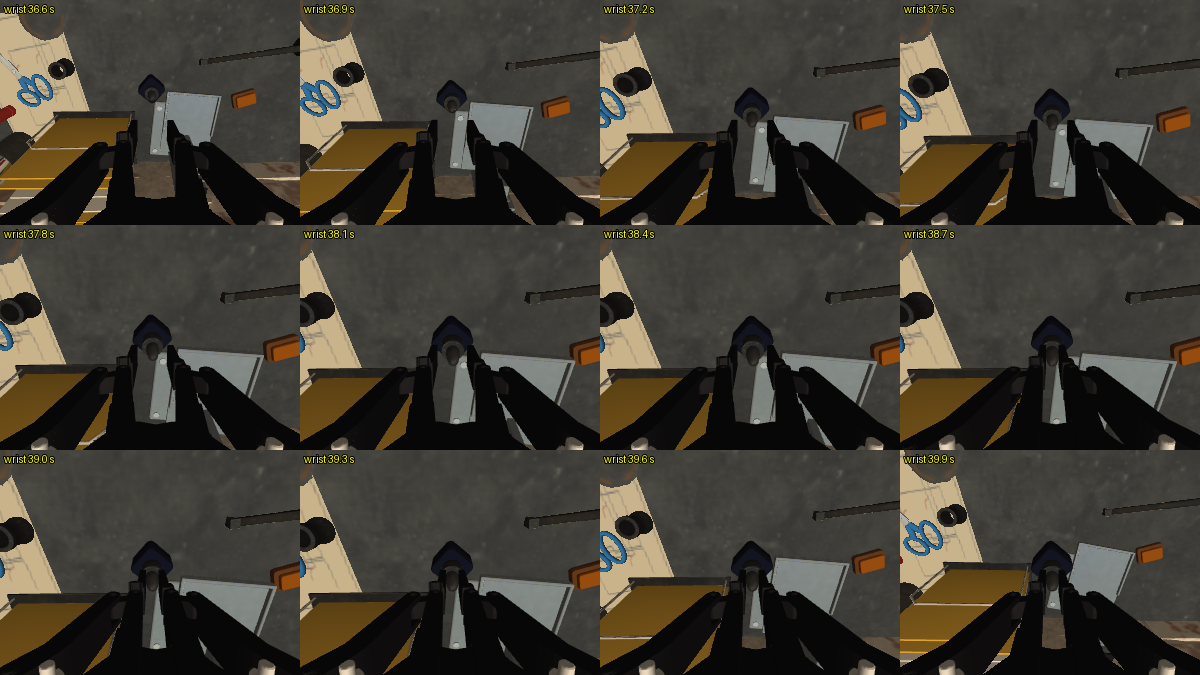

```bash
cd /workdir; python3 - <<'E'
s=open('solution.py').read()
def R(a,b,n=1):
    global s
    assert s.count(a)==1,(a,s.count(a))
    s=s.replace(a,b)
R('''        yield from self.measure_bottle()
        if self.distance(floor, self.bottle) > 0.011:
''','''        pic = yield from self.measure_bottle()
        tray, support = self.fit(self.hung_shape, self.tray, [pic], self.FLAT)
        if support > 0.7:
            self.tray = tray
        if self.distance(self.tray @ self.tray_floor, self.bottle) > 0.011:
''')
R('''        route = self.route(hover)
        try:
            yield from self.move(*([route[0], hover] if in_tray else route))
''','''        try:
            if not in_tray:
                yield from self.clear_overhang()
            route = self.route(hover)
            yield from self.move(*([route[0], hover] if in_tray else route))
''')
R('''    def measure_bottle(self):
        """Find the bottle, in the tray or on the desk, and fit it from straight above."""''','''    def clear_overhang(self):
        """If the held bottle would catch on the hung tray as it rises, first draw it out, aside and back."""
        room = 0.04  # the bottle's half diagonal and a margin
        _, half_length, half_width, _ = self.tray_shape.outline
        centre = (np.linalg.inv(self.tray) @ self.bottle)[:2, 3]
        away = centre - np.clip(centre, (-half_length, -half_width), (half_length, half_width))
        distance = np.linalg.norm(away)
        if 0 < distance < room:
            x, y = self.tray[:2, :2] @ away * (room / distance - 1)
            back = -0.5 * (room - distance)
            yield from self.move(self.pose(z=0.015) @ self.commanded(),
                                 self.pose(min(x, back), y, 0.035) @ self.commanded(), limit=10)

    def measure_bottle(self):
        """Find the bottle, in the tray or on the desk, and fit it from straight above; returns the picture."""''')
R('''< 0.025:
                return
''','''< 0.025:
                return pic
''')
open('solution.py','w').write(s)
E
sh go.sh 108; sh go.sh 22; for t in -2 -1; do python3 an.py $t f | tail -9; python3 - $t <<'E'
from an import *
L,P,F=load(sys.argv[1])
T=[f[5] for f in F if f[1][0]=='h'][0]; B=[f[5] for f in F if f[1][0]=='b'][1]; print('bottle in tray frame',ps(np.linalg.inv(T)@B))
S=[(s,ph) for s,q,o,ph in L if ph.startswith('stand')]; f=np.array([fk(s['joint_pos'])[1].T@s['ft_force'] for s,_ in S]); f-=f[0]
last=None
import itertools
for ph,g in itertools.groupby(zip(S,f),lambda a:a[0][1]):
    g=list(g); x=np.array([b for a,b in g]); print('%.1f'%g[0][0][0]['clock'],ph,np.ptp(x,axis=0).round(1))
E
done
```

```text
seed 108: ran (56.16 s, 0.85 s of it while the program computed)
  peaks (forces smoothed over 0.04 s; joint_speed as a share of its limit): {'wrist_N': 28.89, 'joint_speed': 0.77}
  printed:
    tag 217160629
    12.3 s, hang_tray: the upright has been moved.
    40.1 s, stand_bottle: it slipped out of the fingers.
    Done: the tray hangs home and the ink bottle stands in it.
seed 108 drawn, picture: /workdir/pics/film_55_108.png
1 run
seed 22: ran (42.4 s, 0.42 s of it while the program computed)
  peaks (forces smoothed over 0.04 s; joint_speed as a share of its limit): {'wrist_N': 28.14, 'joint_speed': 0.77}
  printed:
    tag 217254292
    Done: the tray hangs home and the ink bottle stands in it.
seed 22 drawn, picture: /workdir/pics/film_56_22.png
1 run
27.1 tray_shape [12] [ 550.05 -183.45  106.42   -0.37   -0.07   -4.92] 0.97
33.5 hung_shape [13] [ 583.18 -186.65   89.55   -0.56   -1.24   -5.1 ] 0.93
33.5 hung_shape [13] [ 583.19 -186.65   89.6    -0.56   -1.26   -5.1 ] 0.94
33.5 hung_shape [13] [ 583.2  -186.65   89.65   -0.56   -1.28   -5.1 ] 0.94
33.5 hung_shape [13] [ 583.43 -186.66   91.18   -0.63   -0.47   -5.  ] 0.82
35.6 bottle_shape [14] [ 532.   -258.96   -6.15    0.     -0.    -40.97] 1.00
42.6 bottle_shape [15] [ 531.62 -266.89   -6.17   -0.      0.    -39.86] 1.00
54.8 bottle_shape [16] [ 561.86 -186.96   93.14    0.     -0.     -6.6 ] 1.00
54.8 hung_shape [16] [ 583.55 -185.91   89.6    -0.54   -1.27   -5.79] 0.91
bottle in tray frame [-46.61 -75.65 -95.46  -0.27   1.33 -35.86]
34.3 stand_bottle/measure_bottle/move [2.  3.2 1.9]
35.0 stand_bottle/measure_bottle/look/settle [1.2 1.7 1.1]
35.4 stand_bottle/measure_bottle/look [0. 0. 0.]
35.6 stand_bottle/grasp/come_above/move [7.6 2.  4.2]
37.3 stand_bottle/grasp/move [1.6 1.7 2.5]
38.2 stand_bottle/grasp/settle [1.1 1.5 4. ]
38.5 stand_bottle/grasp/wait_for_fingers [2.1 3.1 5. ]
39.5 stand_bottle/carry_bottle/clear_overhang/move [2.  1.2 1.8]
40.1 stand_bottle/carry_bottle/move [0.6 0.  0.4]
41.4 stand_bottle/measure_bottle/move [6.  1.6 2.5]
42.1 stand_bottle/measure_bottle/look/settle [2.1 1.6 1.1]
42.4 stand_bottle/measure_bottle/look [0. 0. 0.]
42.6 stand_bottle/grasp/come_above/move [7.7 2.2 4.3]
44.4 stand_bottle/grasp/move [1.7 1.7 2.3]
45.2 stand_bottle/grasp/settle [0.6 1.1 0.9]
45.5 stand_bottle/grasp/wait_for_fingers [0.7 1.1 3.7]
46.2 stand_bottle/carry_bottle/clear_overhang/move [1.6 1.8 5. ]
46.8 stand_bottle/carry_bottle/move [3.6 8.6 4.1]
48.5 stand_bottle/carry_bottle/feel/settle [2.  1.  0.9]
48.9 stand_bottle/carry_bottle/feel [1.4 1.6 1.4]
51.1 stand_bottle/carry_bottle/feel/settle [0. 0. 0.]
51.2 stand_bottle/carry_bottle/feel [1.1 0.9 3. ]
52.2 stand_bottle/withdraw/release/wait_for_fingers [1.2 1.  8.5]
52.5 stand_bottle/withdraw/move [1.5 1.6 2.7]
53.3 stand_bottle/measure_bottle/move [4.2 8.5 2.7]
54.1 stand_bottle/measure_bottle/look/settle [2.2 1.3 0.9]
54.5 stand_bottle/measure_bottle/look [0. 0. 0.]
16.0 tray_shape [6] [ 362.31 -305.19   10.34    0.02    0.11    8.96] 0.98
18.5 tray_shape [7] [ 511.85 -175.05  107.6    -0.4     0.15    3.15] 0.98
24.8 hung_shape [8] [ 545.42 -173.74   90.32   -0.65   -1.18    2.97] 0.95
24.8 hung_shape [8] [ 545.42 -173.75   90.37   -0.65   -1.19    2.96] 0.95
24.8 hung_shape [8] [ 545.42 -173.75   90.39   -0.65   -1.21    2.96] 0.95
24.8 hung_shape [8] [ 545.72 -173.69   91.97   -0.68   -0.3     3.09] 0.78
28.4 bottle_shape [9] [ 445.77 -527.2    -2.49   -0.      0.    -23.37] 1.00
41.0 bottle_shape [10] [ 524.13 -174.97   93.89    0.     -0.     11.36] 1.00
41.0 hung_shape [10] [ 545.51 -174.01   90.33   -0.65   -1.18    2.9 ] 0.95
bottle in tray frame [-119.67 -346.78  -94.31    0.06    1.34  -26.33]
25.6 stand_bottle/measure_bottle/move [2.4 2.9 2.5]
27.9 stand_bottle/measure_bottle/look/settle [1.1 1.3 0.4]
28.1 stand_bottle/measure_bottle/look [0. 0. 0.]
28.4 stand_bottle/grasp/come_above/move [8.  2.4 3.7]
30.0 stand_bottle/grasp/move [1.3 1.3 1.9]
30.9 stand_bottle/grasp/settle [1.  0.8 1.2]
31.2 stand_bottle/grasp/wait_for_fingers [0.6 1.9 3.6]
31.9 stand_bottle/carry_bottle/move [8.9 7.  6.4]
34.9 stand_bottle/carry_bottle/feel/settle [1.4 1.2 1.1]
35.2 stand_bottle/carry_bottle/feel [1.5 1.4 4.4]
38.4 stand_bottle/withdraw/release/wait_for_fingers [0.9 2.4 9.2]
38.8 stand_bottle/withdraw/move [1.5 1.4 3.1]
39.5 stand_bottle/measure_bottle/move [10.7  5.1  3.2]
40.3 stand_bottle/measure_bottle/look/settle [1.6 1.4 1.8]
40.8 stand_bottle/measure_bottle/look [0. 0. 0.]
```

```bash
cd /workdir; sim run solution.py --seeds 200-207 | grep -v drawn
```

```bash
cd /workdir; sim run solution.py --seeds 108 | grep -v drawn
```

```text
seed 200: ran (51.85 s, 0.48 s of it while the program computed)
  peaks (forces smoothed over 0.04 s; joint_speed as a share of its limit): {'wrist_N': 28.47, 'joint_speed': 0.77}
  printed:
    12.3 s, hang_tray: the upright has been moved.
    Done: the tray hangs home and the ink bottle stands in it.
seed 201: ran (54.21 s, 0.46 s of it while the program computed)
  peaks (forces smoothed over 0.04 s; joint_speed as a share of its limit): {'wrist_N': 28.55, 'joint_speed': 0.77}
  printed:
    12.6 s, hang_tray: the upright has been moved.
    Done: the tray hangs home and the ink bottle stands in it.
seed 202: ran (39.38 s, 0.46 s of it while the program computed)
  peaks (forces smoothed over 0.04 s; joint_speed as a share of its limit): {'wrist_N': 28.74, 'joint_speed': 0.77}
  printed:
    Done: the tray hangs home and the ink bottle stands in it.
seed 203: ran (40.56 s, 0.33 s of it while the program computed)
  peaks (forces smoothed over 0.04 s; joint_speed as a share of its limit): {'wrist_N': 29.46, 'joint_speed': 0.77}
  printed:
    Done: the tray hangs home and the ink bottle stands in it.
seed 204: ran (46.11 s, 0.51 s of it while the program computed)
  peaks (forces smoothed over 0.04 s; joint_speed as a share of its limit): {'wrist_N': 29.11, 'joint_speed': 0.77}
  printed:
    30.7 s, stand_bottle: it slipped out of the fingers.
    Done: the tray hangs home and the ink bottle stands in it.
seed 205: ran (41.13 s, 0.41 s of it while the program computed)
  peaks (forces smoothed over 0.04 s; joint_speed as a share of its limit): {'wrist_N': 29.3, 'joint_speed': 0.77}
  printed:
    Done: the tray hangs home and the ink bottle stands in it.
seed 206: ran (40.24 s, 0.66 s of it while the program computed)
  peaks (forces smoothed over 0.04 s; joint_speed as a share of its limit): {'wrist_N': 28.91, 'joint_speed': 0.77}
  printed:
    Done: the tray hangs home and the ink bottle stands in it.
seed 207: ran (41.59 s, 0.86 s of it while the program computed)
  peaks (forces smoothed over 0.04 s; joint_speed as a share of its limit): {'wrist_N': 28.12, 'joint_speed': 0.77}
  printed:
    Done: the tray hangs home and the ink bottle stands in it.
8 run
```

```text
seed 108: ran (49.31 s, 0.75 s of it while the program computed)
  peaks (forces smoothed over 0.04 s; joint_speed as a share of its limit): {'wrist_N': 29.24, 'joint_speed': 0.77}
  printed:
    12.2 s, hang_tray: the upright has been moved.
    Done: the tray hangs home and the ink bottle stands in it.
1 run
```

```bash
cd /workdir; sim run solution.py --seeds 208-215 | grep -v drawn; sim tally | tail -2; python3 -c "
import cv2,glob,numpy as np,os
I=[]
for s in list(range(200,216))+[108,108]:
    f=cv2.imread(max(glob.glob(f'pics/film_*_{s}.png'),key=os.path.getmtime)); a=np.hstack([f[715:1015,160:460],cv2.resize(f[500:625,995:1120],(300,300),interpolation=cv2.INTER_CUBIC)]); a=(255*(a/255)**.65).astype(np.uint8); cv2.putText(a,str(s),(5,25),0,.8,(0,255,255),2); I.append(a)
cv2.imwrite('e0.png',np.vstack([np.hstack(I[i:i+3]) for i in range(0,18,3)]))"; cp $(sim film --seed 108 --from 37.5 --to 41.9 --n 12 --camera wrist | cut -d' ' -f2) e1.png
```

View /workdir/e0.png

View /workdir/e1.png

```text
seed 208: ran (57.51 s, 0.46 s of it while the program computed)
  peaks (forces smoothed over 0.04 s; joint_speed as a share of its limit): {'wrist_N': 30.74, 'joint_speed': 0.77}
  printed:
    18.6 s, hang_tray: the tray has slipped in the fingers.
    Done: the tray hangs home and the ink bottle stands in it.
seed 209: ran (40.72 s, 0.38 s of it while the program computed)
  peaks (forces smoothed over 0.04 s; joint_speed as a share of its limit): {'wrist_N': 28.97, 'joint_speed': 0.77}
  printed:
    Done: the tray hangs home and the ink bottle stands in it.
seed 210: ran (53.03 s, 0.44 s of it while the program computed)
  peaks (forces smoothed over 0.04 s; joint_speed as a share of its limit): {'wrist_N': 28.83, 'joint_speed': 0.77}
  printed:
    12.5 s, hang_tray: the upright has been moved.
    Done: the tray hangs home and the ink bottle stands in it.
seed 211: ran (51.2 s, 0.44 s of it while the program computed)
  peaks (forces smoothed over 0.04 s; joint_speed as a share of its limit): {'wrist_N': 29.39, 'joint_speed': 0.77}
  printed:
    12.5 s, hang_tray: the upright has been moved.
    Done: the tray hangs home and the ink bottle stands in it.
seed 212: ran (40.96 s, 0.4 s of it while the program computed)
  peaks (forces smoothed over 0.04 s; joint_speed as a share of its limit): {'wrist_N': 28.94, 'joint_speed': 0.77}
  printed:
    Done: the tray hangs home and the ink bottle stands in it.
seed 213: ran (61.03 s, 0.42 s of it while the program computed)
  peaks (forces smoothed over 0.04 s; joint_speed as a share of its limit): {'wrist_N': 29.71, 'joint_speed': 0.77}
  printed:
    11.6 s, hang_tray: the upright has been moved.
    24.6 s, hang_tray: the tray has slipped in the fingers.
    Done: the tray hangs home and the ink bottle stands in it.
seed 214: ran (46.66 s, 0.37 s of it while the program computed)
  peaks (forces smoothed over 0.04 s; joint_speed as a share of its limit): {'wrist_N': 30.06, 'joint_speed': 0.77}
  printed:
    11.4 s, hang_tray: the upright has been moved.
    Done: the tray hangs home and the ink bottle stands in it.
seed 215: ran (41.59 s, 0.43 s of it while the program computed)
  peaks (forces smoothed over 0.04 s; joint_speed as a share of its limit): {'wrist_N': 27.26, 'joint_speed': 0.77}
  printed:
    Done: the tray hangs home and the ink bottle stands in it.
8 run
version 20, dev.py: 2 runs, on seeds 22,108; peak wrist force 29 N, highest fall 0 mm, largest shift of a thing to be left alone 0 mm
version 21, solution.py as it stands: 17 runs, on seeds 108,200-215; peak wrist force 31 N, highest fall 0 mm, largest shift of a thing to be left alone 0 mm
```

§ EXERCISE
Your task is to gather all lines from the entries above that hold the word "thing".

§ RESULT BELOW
version 20, dev.py: 2 runs, on seeds 22,108; peak wrist force 29 N, highest fall 0 mm, largest shift of a thing to be left alone 0 mm
version 21, solution.py as it stands: 17 runs, on seeds 108,200-215; peak wrist force 31 N, highest fall 0 mm, largest shift of a thing to be left alone 0 mm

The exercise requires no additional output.